Hesabım
    İki Gün ve Bir Gece
    BEYAZPERDE ELEŞTİRİSİ
    4,5
    Muhteşem
    İki Gün ve Bir Gece

    Kapitalist düzenin en yalın hali...

    Yazar: Misafir Koltuğu

    Dardenne’lerin sinemasının dinamiklerinin bir misyon çevresine kurulu olduğunu söylemek yersiz olmayacaktır. ‘Küçük’ insanların ‘büyük’ hikayelerini anlatmak olarak tanımlayabileceğimiz bu misyonun büyük hikayeleri ilk bakışta o kadar da ‘büyük’ görünmezler. Ancak daha yakından bakınca o kocaman modern toplumun bütün parçalarını gözler önüne serdikleri anlaşılır. Örneğin 1999 yapımı, oldukça zor yaşam standartlarına sahip genç bir kadının ‘işini koruma’ çabasını anlatan “Rosetta” kolayca bir refah toplumu olarak etiketlenebilen Belçika’nın sosyal problemlerini çok yalın ve etkili bir dille anlatmış ve ülkedeki kimi çalışma yasalarının değiştirilmesini sağlamıştır. Bu örnek, hem sanatın gerçekliğe olan tesirini hem de Dardenne’lerin misyonunu somutlaştırmaktadır.

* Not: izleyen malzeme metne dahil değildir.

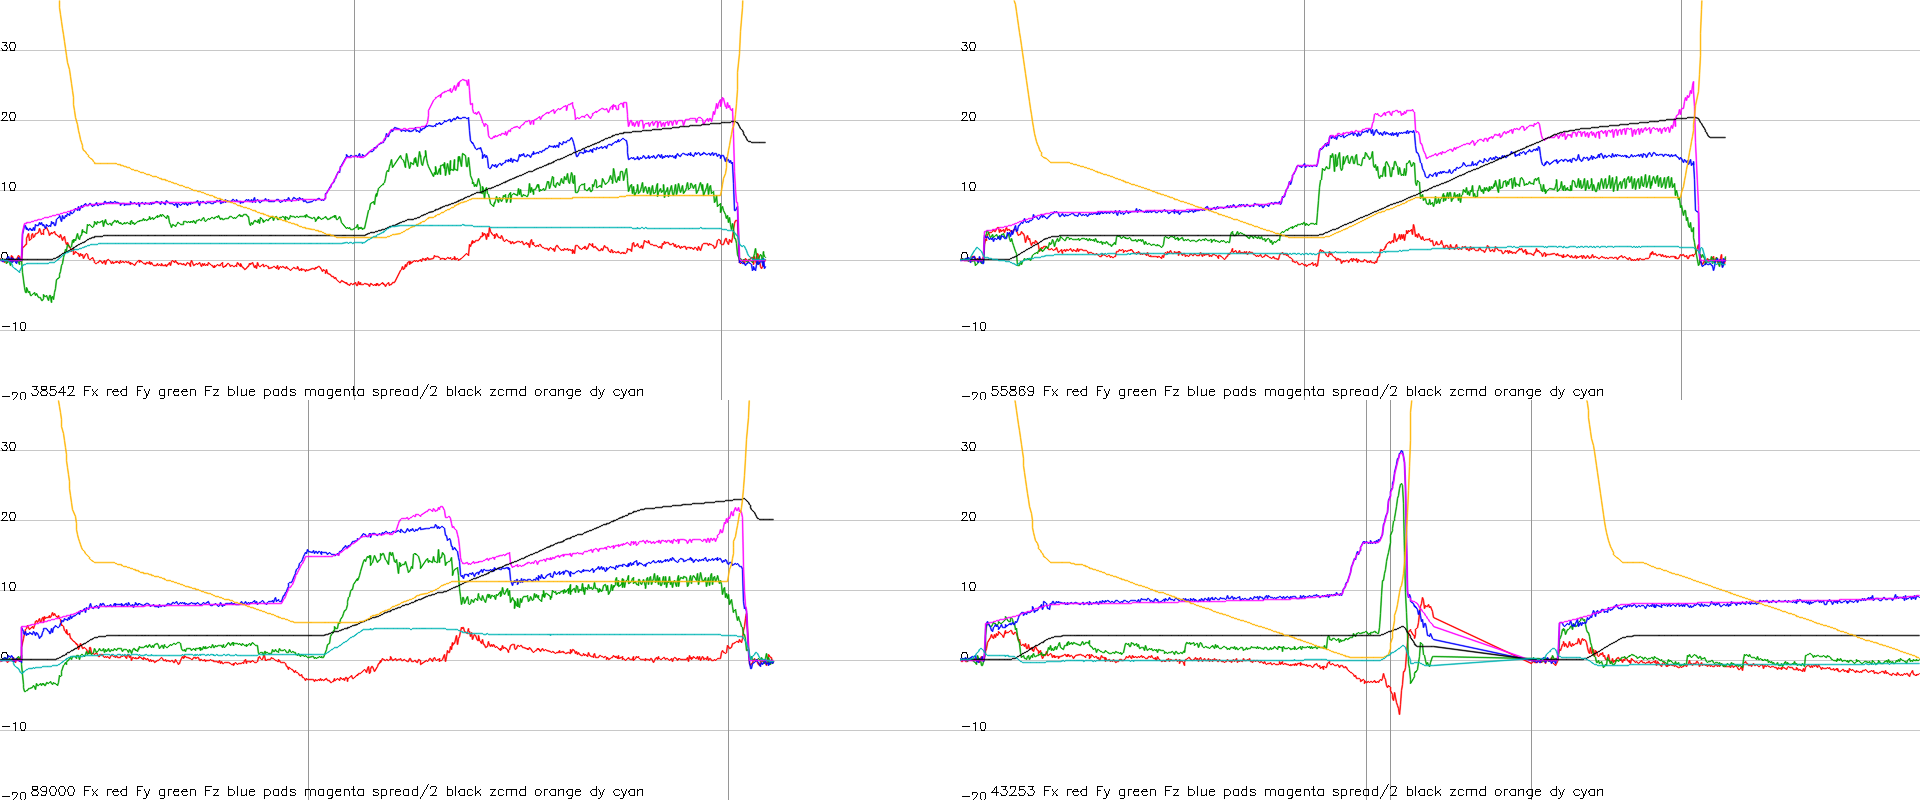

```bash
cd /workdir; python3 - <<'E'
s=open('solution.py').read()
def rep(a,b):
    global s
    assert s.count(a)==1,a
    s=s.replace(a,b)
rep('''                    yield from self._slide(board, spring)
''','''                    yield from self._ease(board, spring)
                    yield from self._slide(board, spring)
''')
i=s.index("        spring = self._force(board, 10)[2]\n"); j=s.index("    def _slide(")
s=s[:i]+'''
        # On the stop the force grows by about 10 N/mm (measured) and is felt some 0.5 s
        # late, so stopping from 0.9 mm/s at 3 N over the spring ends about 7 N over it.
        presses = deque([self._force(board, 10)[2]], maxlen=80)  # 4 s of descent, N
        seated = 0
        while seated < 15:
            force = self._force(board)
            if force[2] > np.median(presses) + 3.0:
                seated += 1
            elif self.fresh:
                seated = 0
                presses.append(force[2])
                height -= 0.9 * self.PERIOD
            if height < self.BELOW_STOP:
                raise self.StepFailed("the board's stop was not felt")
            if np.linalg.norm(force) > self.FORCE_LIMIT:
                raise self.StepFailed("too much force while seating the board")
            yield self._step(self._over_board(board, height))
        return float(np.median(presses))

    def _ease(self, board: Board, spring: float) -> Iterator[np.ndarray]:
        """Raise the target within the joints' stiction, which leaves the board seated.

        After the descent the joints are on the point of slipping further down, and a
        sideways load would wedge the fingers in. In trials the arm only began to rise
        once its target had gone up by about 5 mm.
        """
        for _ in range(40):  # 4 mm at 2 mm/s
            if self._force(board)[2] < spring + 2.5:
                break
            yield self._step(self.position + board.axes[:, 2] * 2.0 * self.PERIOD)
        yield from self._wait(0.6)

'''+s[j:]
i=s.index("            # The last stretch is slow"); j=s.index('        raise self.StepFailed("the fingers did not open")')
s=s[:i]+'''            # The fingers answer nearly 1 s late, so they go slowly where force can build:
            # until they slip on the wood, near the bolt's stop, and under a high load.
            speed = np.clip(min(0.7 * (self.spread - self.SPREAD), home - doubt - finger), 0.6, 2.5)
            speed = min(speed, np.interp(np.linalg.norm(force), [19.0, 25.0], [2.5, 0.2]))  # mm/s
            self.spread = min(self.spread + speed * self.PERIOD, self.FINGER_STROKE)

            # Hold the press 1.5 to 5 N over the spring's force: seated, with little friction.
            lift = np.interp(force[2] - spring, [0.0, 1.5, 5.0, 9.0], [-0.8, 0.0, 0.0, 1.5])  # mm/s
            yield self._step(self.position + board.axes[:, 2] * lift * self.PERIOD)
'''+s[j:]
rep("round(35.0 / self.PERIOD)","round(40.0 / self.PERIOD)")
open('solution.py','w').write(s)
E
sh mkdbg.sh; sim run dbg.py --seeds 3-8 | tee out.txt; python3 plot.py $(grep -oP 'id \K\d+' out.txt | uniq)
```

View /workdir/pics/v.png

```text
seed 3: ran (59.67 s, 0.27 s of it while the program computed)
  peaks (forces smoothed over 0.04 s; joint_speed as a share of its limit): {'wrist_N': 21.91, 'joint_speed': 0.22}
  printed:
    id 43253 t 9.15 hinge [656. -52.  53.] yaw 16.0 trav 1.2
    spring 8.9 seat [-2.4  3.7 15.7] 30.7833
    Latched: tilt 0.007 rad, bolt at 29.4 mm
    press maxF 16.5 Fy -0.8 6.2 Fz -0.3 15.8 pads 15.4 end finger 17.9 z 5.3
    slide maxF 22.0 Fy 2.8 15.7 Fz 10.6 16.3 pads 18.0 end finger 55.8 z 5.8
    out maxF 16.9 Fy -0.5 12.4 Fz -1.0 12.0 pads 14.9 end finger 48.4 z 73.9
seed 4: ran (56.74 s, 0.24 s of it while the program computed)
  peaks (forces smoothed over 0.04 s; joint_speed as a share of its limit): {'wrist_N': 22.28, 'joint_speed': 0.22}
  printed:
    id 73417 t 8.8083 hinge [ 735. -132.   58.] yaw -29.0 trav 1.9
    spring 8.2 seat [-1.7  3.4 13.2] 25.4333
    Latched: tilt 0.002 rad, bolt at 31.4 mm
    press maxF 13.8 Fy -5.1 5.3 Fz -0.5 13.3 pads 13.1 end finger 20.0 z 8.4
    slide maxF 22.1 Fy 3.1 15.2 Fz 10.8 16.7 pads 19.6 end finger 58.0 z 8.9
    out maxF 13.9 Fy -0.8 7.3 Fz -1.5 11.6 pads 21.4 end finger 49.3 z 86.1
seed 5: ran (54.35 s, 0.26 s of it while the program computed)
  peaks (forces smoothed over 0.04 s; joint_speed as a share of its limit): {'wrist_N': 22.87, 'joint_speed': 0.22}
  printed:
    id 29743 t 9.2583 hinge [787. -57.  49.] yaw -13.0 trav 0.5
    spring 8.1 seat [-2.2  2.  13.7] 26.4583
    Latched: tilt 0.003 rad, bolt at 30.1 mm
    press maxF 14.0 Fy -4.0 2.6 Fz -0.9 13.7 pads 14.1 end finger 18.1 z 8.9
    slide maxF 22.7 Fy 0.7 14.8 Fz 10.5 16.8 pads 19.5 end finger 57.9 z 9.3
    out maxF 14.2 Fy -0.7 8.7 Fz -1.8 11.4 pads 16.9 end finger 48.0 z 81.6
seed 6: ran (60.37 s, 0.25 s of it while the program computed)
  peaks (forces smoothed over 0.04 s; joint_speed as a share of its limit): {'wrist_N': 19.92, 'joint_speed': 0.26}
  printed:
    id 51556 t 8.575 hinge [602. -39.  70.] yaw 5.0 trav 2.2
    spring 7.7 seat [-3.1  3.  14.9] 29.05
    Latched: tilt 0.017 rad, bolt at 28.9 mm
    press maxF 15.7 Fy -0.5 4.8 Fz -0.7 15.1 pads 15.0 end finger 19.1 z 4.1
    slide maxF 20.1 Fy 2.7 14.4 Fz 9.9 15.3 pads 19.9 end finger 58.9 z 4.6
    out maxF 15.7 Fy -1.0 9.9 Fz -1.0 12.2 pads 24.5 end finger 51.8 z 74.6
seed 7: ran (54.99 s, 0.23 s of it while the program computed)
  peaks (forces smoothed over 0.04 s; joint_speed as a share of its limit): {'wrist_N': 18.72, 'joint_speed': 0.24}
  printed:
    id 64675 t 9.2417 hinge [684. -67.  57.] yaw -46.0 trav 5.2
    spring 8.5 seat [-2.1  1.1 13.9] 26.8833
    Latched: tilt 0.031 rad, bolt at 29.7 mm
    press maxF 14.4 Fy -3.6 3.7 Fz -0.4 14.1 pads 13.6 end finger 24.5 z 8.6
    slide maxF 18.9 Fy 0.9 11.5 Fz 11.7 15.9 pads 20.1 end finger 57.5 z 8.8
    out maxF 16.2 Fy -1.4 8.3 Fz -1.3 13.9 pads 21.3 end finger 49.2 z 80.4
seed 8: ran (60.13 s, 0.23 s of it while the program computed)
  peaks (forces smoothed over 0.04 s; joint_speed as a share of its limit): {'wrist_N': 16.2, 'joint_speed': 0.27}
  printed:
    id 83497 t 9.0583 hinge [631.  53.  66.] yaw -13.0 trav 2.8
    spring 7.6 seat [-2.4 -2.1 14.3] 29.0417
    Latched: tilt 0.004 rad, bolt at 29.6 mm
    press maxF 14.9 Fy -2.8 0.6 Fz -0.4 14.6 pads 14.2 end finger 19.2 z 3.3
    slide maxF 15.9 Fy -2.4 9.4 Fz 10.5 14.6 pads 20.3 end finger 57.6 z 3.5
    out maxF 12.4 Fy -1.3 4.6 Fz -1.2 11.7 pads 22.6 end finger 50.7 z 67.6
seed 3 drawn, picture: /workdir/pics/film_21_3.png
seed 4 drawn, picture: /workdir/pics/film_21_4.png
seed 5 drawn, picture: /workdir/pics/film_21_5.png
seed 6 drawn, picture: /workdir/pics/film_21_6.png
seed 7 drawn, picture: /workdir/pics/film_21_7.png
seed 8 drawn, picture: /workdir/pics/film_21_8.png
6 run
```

    Rosetta’yla inkar edilemez bir göbek bağına sahip “İki Gün, Bir Gece” ise yine bir kadın karakteri büyük bir paradoksun orta yerine bırakıyor. Kaldı ki “İki Gün, Bir Gece”nin başkarakteri Sandra, bu paradoksun etkeni değil, edilgeni. Eğer iş arkadaşları primlerini almaktan vazgeçerlerse Sandra işini kaybetmeyecek. Şirketleri, maddi bir kısıntı yapmak zorunda. Sandra ise son ayların en verimsiz çalışanı olarak bu krizin odak noktasında. Hiç insancıl olmayan bir karar mekanizmasının fırtınasına kapılan tek kişi Sandra değil elbette. İş arkadaşları da bir kriz yaşıyorlar. Zira bir tarafta zor hayatlarına büyük bir katkıda bulunacak bir miktar para, diğer tarafta ise en az kendileri kadar zor durumda olan arkadaşları Sandra var.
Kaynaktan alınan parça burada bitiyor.